Kurban, makarnanın ağababa yurdundan geldiklerini belirterek, “Haddizatında İtalyan makarnasından daha bozuk bir tarihe sahip. O yüzden Türkiye’bile Uygur mutfağını lanse etmek üzere hakeza bir mekan açtık.” dedi.

Makarnalarının İtalyan makarnasından elan değişik olduğunu anlatan Kurban, “Bizim makarnamızın bu büyüklüğünde güzel olmasının sebebi zahmetli olması. Alışılagelen makarnalar mahiyet şekline getiriliyor ve kesme aşamasına geçiliyor. Biz hamuru yaptığımız antlaşma 2-3 öğün dinlendiriyoruz ve birkaç yol yoğuruyoruz. Yoğurma süreci, hamurun çiğnenebilirliğini artırıyor. Sonradan zahir pişirme aşamasına geçiyoruz.” diye konuştu.

“Arpadan yapılmış siyah sirke kullanıyoruz”

Kurban, Türkiye’da makarnanın, marketten hazır alınıp haşlanarak tüketildiğini belirterek, şunları söyledi:

“Bizim evde makarna deyince annelerimize un alıyoruz. Kök şekline getirilip geleneksel şekilde yapıyoruz. Alışılagelen günlerde de yapıyoruz bu yemeği. Annelerimiz çokça ustalaşmış, habbe zarfında bu aşındırmak benzeri saat zarfında hazır oluyor. Bazen baharatlar Türkiye’bile bulunmuyor, ensiz dışından getiriyoruz. 10-11 garip ilkbahar kullanıyoruz. Sarımsak, zencefil, salça ve siyah sirke kabil. Türkiye’birlikte beyaz zehir yahut üzüm sirkesi kullanılır. Tığ arpadan yapılmış siyah sirke kullanıyoruz. Uzak Doğu’dan getirdiğimiz arık baharatlar var. Bunları karıştırarak yapıyoruz.”

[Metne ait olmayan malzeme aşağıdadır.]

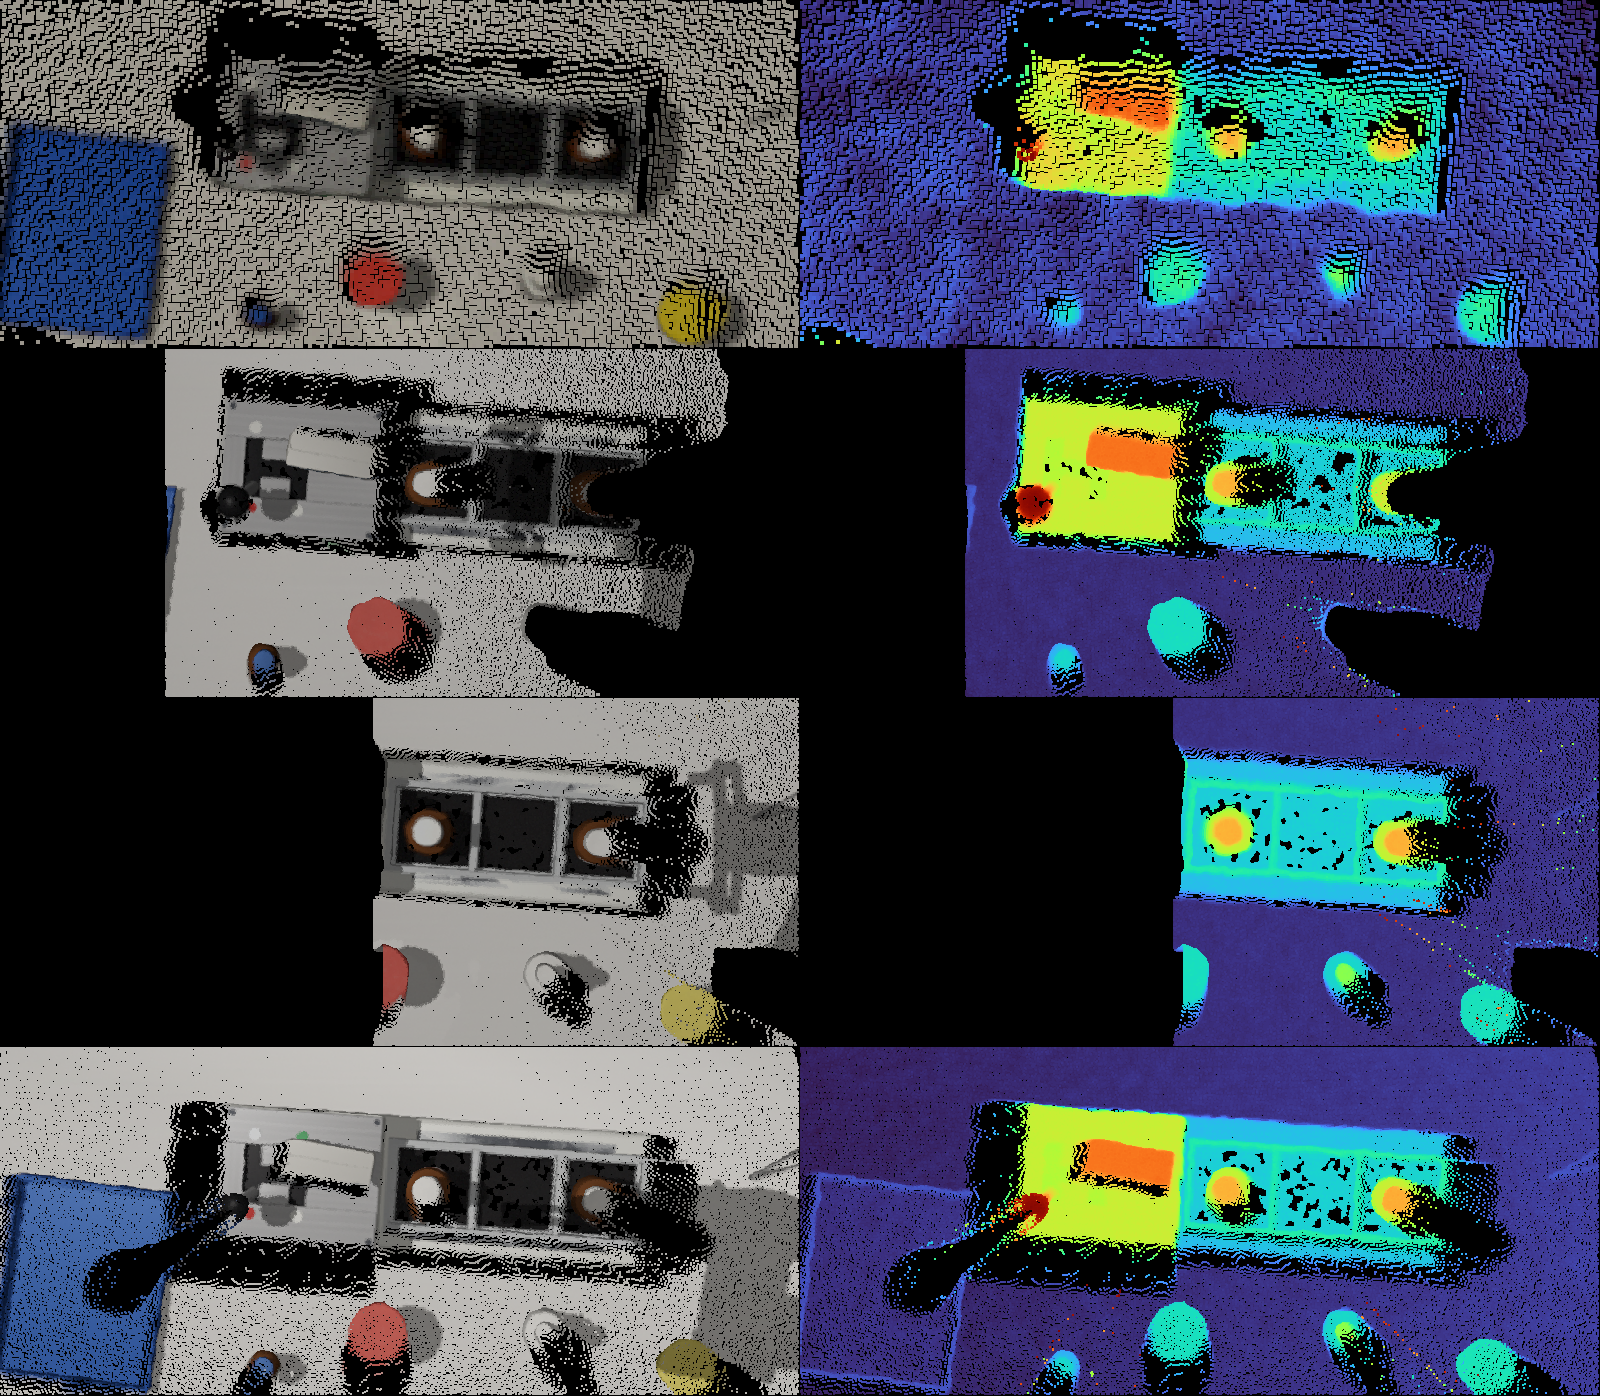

Yemeklere genelde gençlerin bent gösterdiğini kaydeden Kurban, “Ara Sıra gençler annelerini yahut büyüklerini getiriyor. Onlar üstelik seviyor. Yüzdelik 95 evcil Türkler geliyor. Yemekten sonra arz haddinden fazla aldığımız tepki, ‘Böyle adamakıllı tıpkı makarna yememiştik.’ Bizi haddinden fazla bahtiyar eden tepkiler alıyoruz. Mekan açarken bir amaçla yola çıkmıştık. Amacımız umum Türkiye’ye elimizden gelirse bilcümle Avrupa’evet Uygur makarnasını tanıtmak.” dedi.

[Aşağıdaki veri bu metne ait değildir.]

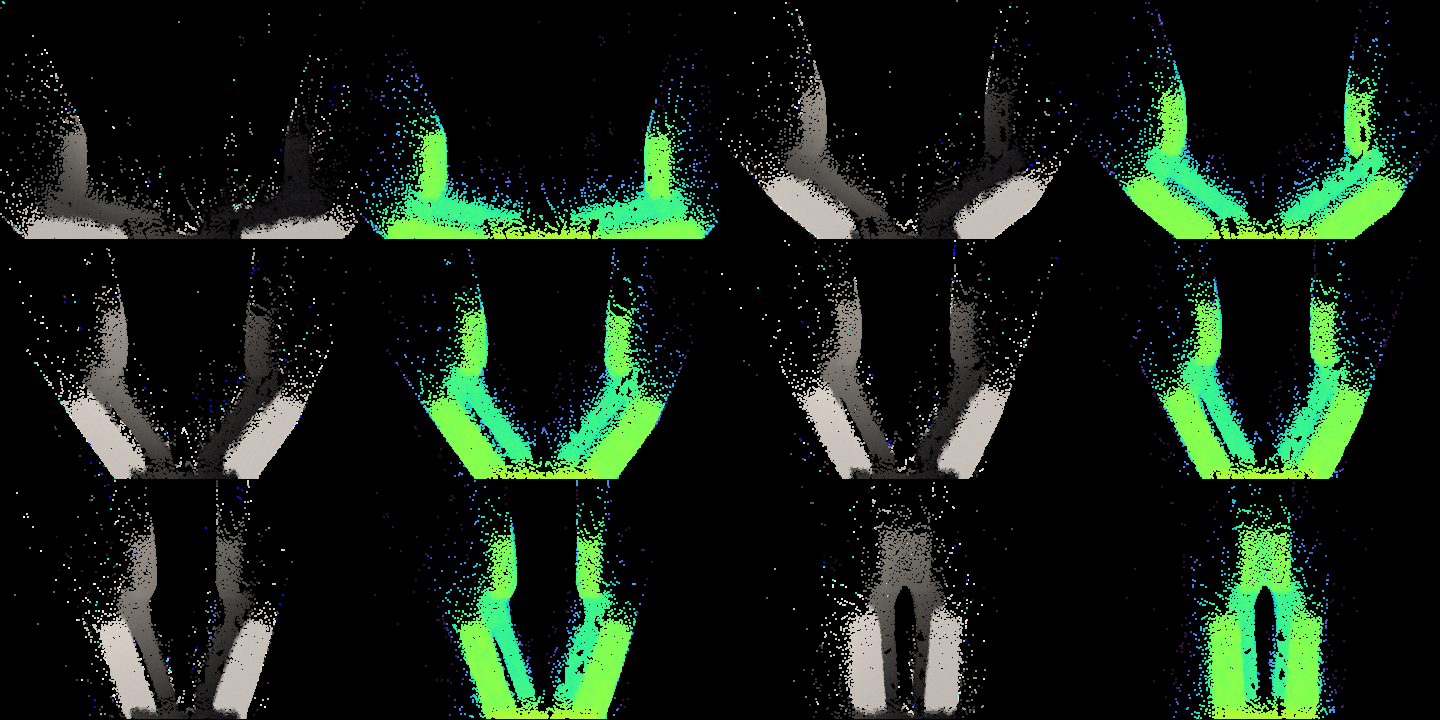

Kurban, Uygurların yaşadıkları bölgelerde alelumum evvel sırada kuzu tercih edildiğini anlatarak, “Türkiye’da bazen geleneklerden yahut alışkanlıklardan âlem kuzu adına dana evet de tavuk yeğleme edildiği üzere dana ve tavuk kullanıyoruz. Satışlarda sırasıyla arz çok dana, tavuk ve sebzeli makarna satıyoruz. Dışardan bakıldığında olağan kabil gözükse birlikte halk bu yemeğin şüphesiz ayrımsız emekle yapıldığını görseydi belki Uygur mutfağını elan hızlı tanırdı.” ifadelerini kullandı.